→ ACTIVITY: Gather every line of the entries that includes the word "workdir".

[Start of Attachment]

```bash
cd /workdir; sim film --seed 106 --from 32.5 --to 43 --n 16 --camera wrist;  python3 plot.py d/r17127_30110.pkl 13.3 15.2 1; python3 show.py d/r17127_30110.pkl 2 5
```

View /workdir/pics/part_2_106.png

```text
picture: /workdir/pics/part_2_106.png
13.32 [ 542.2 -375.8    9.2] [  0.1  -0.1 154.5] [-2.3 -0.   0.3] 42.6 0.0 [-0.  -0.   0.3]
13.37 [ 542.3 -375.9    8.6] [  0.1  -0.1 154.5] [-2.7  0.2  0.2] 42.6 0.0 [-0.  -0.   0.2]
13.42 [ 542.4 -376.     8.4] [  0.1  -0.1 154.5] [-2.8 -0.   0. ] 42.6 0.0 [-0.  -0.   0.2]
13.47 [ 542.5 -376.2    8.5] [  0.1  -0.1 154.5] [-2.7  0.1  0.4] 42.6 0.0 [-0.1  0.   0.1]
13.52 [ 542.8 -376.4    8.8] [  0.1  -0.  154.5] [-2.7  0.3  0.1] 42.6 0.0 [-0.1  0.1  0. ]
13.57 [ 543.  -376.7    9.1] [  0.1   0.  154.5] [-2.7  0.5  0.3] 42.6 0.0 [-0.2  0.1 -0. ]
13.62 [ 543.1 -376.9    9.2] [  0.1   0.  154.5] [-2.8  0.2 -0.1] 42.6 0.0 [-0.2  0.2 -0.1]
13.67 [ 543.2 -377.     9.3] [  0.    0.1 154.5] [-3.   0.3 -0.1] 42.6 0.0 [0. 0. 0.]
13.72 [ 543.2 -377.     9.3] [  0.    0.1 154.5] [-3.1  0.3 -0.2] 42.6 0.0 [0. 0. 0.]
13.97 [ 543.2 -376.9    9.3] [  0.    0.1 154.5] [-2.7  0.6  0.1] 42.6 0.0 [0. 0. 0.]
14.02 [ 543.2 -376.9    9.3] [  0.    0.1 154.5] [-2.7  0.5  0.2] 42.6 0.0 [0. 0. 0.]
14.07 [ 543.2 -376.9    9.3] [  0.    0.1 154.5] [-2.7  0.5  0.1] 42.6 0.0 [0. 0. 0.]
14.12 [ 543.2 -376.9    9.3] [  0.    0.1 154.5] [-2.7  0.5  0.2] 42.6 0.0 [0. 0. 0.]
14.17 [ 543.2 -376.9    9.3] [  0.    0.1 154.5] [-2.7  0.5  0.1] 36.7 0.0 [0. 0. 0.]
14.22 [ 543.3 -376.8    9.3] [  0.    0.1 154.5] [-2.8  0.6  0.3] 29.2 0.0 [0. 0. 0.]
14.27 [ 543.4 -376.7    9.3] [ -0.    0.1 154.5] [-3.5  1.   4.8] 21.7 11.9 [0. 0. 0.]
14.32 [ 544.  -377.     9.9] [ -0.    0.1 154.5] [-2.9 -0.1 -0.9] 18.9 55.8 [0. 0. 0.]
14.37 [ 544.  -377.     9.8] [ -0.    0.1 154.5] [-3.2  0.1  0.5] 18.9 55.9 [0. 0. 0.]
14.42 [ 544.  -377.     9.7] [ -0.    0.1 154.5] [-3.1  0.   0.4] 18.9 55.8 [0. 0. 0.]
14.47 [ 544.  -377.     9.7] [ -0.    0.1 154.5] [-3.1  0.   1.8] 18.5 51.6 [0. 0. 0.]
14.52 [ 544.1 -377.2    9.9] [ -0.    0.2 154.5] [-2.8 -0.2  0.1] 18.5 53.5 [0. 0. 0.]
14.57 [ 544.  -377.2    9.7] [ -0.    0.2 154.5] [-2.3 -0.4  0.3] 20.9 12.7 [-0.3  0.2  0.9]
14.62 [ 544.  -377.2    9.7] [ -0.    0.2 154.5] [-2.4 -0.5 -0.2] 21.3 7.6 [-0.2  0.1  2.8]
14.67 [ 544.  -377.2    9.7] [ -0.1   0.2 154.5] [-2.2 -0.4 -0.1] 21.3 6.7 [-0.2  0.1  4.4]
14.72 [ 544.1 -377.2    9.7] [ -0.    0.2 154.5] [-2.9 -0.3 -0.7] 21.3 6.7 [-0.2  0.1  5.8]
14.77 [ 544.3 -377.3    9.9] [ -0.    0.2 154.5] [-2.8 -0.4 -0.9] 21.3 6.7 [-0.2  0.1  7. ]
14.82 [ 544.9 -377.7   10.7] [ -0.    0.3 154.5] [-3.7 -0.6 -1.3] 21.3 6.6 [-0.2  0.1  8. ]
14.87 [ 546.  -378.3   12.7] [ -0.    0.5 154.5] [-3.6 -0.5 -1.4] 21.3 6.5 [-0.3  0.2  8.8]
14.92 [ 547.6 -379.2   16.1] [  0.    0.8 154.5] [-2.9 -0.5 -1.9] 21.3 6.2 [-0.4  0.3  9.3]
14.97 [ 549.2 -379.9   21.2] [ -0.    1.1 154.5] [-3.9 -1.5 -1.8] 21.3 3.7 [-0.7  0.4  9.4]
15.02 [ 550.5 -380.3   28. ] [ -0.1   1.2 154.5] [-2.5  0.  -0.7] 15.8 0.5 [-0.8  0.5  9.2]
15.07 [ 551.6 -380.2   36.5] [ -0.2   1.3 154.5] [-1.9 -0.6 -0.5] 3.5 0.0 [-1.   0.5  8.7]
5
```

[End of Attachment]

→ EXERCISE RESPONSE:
cd /workdir; sim film --seed 106 --from 32.5 --to 43 --n 16 --camera wrist;  python3 plot.py d/r17127_30110.pkl 13.3 15.2 1; python3 show.py d/r17127_30110.pkl 2 5
View /workdir/pics/part_2_106.png
picture: /workdir/pics/part_2_106.png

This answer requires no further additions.